Un inizio visivo- Tania Branigan ci porta
alla mostra di un centinaio di dipinti dell’artista Xu Weixin. Ogni volto di
quei grandi quadri apparteneva a qualcuno che aveva avuto parte alla follia
collettiva che era stata la Rivoluzione culturale, come vittima o come
carnefice, spesso entrambe le cose. E la prima storia che ascoltiamo è quella
di una giovane donna che non ha mai conosciuto suo padre, un ‘giovane istruito’
di 27 anni che era stato sequestrato dalle Guardie Rosse per un commento che
aveva fatto, era riuscito a fuggire e si era buttato sotto un treno. Sua madre,
la nonna della donna che racconta, si era uccisa trent’anni dopo. È una storia
emblematica, per la colpa irrisoria di cui il giovane si era macchiato, per la
disperazione che gli aveva fatto preferire togliersi la vita, per le ripercussioni
lontane nel tempo di questa tragedia familiare.
Xu Weixin
È impossibile capire la Cina di oggi (questa la tesi del libro) senza capire la Rivoluzione Culturale, senza approfondire ciò che accadde in quei dieci anni, a partire dal 1966, di odio e di violenza che spazzarono via la cultura, uccidendo leader e intellettuali. Se lo scopo iniziale era stato realizzare la perfetta società comunista, si erano poi sovrapposti rancori e ambizioni personali. Per certi versi quanto accadde in Cina può assomigliare ai genocidi del secolo XX o alle purghe staliniane, MA c’era un enorme differenza- prima di tutto l’entusiastica partecipazione di massa e poi si uccidevano amici e famigliari. Le ‘truppe d’assalto’ di Mao erano costituite dai giovani, spesso giovanissimi, cinesi. Il fanatismo delle Guardie Rosse è una caratteristica giovanile- chi è stato intervistato da Tania Branigan ha detto che era ‘divertente’ impazzare per le strade di Pechino attaccando la vecchia cultura secondo gli ordini di Mao, distruggendo templi, libri, abiti tradizionali. C’era un’esaltazione di libertà, senza scuola, senza regole. Lo dice Yu, la ragazzina che appare in un dipinto. Aveva tredici anni, lei, come gli altri studenti, erano innocenti arruolati in una guerra che non potevano capire.

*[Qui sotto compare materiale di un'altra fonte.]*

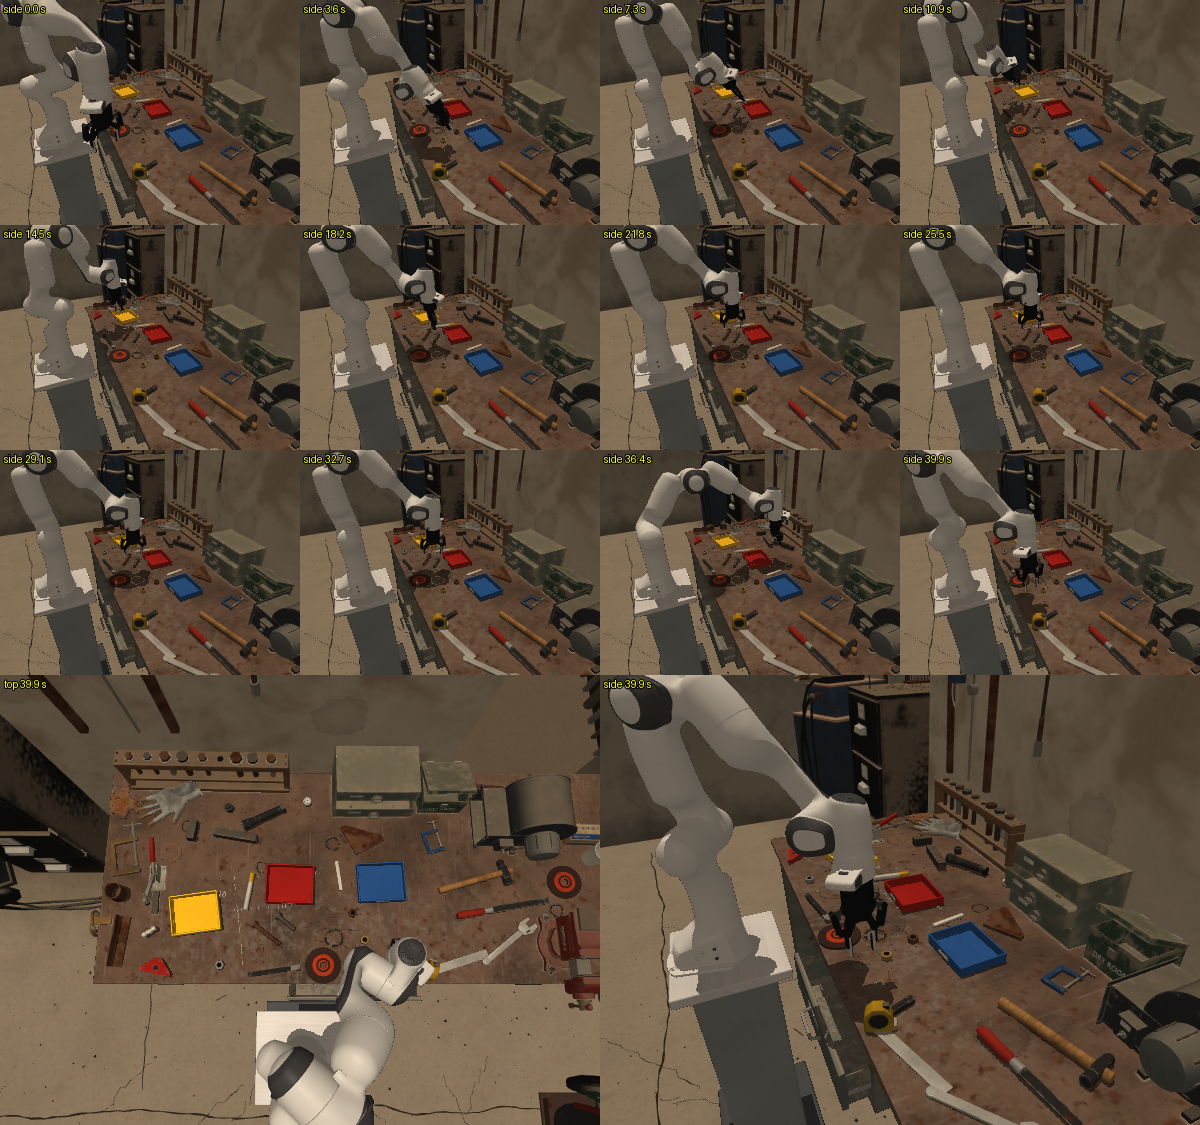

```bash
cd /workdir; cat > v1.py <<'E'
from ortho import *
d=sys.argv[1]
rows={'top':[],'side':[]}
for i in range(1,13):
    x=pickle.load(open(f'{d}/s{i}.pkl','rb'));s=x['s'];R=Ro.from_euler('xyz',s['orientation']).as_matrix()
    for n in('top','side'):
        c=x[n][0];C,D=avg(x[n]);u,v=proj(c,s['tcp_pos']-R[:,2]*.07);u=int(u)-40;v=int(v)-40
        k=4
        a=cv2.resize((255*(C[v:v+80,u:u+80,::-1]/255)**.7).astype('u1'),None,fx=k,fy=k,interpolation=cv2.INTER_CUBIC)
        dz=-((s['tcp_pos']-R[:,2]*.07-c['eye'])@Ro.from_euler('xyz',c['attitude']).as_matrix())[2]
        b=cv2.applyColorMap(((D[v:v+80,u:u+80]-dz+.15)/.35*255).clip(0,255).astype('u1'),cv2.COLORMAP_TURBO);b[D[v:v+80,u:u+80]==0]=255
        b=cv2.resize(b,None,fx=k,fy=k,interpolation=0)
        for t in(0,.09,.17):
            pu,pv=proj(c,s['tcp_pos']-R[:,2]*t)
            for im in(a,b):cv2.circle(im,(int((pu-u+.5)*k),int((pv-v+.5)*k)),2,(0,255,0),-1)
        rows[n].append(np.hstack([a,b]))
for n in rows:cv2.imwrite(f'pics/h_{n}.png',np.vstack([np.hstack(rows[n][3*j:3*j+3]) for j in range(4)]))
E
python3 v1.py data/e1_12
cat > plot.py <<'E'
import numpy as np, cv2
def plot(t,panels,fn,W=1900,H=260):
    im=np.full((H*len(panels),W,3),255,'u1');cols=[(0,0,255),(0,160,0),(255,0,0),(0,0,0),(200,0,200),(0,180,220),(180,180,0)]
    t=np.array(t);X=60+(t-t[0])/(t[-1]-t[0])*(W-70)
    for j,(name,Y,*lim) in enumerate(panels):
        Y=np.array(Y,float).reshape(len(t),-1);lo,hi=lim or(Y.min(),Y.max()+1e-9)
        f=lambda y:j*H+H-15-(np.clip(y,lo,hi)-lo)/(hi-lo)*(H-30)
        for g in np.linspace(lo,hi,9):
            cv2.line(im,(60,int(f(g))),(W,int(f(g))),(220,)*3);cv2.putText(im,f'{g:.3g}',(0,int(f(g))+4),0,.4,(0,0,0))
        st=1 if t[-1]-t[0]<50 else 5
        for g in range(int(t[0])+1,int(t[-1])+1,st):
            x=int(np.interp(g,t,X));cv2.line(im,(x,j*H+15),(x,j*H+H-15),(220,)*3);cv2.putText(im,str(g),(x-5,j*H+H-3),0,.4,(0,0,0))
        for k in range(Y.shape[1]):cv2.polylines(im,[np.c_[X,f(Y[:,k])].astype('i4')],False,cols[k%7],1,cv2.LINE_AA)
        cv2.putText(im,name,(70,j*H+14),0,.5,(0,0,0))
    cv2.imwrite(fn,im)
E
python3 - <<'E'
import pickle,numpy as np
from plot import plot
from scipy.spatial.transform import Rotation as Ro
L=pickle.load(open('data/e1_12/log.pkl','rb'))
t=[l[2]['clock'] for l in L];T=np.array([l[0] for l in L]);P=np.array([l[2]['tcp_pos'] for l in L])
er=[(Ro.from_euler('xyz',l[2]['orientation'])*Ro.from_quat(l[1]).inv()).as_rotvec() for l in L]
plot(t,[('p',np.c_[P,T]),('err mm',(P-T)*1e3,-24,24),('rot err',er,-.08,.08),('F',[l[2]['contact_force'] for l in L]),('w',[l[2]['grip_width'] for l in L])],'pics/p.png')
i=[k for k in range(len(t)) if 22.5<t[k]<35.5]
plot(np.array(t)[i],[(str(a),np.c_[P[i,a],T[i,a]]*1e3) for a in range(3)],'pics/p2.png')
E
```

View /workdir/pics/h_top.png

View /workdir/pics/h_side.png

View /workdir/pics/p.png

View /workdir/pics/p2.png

Soffermiamoci su questo dettaglio- fino ad ora le uccisioni erano state fatte da eserciti, da criminali, durante la Rivoluzione Culturale erano le Guardie Rosse ad uccidere (alcuni racconti, come l’uccisione della professoressa Bian, picchiata a morte dalle sue alunne, sono raccapriccianti), erano adolescenti, studenti. Questa sarebbe diventata ‘la Generazione Perduta’, e leggiamo i racconti (ricordi tormentati) di quelli che, quando Mao riprese in mano la situazione, furono mandati nelle campagne per essere ‘rieducati’ dai contadini che avrebbero insegnato loro a vivere di niente- e parliamo di milioni di ragazzini che spesso si allontanavano per la prima volta da casa, molti di loro morirono di polmonite, di malaria, di stenti.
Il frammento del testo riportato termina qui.